Paul Veeder

Yale Bulldogs
- Position: Running back

Personal information
- Born: June 5, 1884 Chicago, Illinois, U.S.
- Died: March 10, 1942 (aged 57) New York, New York, U.S.

Career information
- College: Yale (1904–1906)

Awards and highlights
- Consensus All-American (1906);

= Paul Veeder =

American football player (1885-1942)

Paul Lansing Veeder (June 5, 1884 – March 10, 1942) was an All-American football player for Yale University. Veeder played halfback, fullback, quarterback and punter for the Yale Bulldogs from 1904–1906 and was selected as an All-American in 1906.

==Biography==
A native of Chicago, Illinois, Veeder attended the Latin School of Chicago. He left Chicago to enroll at Phillips Academy in Andover, Massachusetts, where he was quarterback of the school's 1903 football team.

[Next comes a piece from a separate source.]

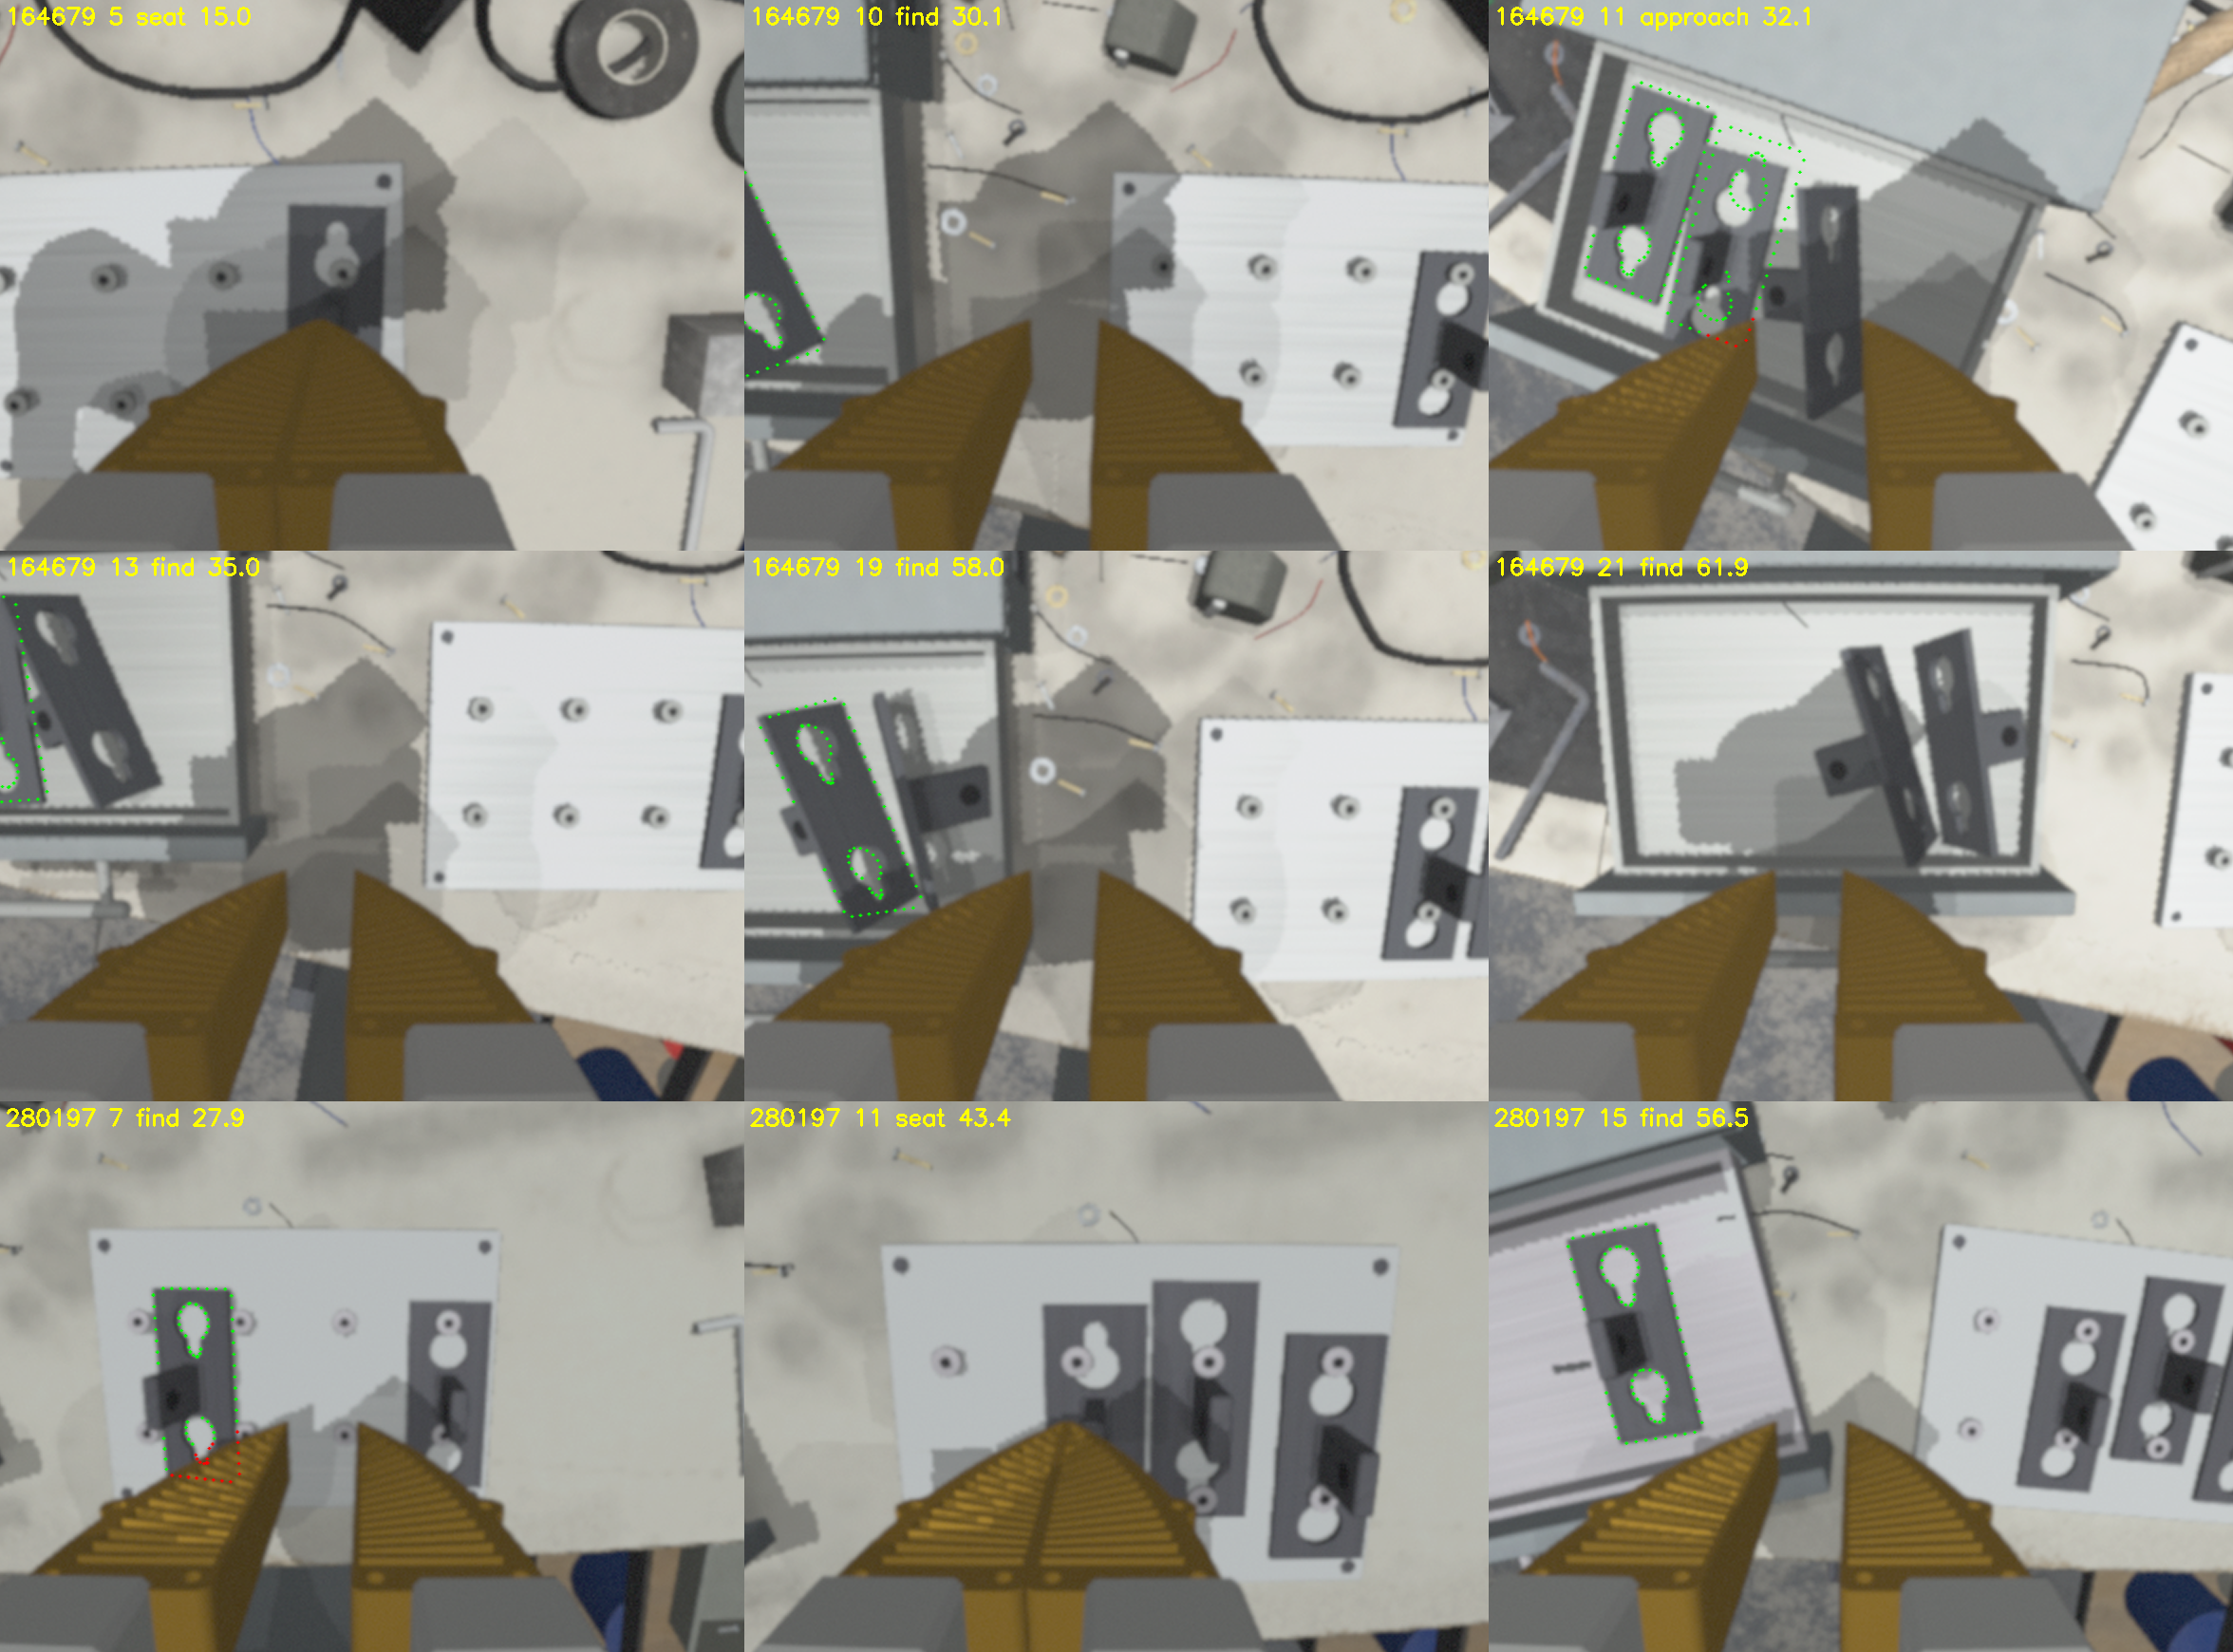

Veeder enrolled at Yale in the fall of 1903. He played for Yale's football team from 1904 to 1906. Veeder was 5 feet, 10 inches in height and weighed 167 pounds. He played mostly at halfback, but also quarterback and fullback. He also handled punting and place kicking for Yale. A November 1904 article in The Philadelphia Inquirer noted that Veeder averaged 50 yards per punt. He was also considered an excellent defensive back, with coaches rating him as "a capital man to bore through an opposing line." Veeder also played baseball as a pitcher at Yale, and in March 1907, the Sporting Life noted: "He is said to possess good curves and speed and good control."

In April 1905, The Washington Post reported that Veeder won the first prize for punting at the annual Yale kicking contest with a total of 175 points. In 1904, the Trenton Times reported that "the fleet quarter and half back" had missed the Princeton game after becoming involved in "a slight scholarship complication," but the matter was closed in time for him to play in the Harvard game.

In the 1906 college football season, the forward pass was introduced to the game of football. The first legal forward pass has been credited to Bradbury Robinson of St. Louis University, but some publications say the "first forward pass in a major game" was thrown by Veeder in the Yale-Harvard game on November 24, 1906. Veeder helped Yale defeat Harvard 6-0 in front of a crowd of 32,000 at New Haven. In a game that commentators noted was unlike any game played before, Yale relied heavily on the newly permitted forward pass, and Veeder completed a 30-yard pass to Harvard's 3-yard line for a first down. The completion led to Yale's only touchdown. In 2007, The Washington Post identified Veeder's 30-yard pass as one of the few significant forward passes thrown in the first season of the forward pass.

The famous Chicago football expert Walter Eckersall later wrote that Veeder was one of the finest football players to come from Chicago:"Of the recent players who have made names for themselves on Eastern College teams none is so conspicuous as Paul Veeder. This remarkable football player is a product of the Chicago Latin School. He went to Yale at the conclusion of his prep course, and after two years of hard work finally managed to make the team. He was placed at full back and was pronounced by Walter Camp as one of the best backs that ever represented Yale on the gridiron and as proof of his conviction Camp placed him on the All American team."
At the end of the 1906 season, Veeder announced he would return to Yale for another season of varsity football player, and one Washington newspaper called him Yale's "star punter and half back."

Veeder graduated from Yale's Sheffield Scientific School in June 1907. He returned in the fall of that year as an academic student and became the coach of Yale's backs. In November 1907, The New York Times wrote about Veeder's innovations with the newly developed "on-side kick" play:"Veeder ran off a new on-side kick which is one of the novelties of revised football for 1907. His idea is to make a drop kick, booting the top instead of the bottom of the ball, driving the oval low over or into the line, and putting every one on side. He worked the kick so cleverly that in nearly every case the scrubs retained possession of the ball."

This strategy had been used by St. Louis coach Eddie Cochems and perhaps others the previous season.

Veeder remained a part of Yale's coaching staff at least through the 1909 and 1911 seasons.